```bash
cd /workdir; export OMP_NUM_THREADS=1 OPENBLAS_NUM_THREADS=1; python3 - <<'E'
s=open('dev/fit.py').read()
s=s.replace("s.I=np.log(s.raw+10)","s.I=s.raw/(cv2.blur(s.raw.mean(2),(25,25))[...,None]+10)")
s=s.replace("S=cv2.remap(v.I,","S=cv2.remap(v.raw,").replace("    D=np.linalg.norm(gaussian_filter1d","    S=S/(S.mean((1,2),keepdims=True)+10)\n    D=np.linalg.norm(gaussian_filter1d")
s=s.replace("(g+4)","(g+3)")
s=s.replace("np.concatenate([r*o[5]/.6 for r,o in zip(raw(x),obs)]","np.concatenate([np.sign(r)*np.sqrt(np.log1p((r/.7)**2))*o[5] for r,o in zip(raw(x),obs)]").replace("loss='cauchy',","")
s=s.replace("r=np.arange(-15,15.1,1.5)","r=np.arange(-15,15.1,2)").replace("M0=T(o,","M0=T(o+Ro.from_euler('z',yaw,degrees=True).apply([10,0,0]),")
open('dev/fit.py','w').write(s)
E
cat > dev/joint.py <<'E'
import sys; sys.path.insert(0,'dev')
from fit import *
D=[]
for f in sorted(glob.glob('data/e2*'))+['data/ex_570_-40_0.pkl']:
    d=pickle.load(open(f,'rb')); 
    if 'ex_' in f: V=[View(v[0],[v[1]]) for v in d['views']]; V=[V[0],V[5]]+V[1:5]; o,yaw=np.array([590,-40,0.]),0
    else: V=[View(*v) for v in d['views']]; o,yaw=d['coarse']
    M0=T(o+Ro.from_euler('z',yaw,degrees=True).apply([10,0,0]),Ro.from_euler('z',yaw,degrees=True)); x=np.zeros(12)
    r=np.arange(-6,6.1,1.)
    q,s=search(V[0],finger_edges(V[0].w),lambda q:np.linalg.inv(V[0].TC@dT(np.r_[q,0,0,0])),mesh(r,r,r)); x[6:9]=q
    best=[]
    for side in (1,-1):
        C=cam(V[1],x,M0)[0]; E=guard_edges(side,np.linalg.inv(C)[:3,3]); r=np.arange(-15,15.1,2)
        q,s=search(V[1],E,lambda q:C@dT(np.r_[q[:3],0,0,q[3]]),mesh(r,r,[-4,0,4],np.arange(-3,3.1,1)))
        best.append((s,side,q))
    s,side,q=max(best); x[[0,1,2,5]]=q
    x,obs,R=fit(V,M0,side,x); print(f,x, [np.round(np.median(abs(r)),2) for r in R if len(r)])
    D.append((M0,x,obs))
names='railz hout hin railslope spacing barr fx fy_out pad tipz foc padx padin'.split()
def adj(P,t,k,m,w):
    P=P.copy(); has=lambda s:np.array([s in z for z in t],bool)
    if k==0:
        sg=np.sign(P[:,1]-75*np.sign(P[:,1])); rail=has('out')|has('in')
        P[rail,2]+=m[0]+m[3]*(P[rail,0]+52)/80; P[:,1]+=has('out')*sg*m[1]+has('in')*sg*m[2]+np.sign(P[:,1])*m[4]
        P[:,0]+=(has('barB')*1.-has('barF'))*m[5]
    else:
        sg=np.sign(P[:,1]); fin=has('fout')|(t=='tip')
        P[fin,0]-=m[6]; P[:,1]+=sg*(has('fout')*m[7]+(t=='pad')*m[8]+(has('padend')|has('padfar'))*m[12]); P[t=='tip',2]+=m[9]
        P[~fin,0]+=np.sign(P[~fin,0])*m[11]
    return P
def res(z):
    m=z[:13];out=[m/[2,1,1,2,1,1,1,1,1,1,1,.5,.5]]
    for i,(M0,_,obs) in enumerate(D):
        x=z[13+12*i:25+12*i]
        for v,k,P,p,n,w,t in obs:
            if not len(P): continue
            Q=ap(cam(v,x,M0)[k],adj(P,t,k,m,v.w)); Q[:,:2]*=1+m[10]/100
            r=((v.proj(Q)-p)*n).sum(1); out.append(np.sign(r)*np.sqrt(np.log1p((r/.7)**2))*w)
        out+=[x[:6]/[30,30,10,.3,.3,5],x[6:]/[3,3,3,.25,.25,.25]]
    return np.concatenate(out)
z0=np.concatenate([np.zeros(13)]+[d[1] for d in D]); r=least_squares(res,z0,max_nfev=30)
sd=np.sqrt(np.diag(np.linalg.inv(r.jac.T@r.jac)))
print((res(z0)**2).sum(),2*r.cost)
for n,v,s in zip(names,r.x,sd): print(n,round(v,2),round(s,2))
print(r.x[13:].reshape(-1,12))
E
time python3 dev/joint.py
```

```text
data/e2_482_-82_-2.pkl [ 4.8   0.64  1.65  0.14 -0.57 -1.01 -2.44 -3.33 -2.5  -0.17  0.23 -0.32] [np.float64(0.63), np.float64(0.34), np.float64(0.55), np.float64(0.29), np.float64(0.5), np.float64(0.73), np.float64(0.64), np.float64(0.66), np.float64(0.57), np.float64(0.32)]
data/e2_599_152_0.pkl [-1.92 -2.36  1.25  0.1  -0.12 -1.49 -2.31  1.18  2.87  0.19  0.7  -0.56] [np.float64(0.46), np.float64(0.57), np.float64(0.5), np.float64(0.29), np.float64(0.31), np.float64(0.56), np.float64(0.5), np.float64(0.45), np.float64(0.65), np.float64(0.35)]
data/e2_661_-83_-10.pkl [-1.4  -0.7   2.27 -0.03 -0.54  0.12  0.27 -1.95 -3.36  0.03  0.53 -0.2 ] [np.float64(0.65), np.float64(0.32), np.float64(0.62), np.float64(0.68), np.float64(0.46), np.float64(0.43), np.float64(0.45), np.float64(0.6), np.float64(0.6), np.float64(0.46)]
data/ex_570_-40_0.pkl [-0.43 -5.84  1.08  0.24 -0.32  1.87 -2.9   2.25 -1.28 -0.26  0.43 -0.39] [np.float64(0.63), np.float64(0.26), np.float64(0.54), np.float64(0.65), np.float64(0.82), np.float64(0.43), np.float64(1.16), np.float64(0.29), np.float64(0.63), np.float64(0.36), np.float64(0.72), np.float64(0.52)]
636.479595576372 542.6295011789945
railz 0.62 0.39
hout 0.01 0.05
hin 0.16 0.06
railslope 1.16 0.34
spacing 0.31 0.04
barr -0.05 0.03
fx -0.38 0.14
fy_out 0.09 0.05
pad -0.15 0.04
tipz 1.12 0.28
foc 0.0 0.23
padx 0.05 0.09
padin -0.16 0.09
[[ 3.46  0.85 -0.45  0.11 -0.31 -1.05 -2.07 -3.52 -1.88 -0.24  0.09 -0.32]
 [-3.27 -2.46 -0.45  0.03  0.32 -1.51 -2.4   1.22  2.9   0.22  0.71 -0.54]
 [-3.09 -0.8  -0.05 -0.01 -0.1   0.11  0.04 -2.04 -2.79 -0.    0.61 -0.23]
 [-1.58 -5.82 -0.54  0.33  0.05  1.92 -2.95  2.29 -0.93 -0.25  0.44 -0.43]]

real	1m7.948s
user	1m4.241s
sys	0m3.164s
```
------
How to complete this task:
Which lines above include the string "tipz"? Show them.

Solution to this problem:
names='railz hout hin railslope spacing barr fx fy_out pad tipz foc padx padin'.split()
tipz 1.12 0.28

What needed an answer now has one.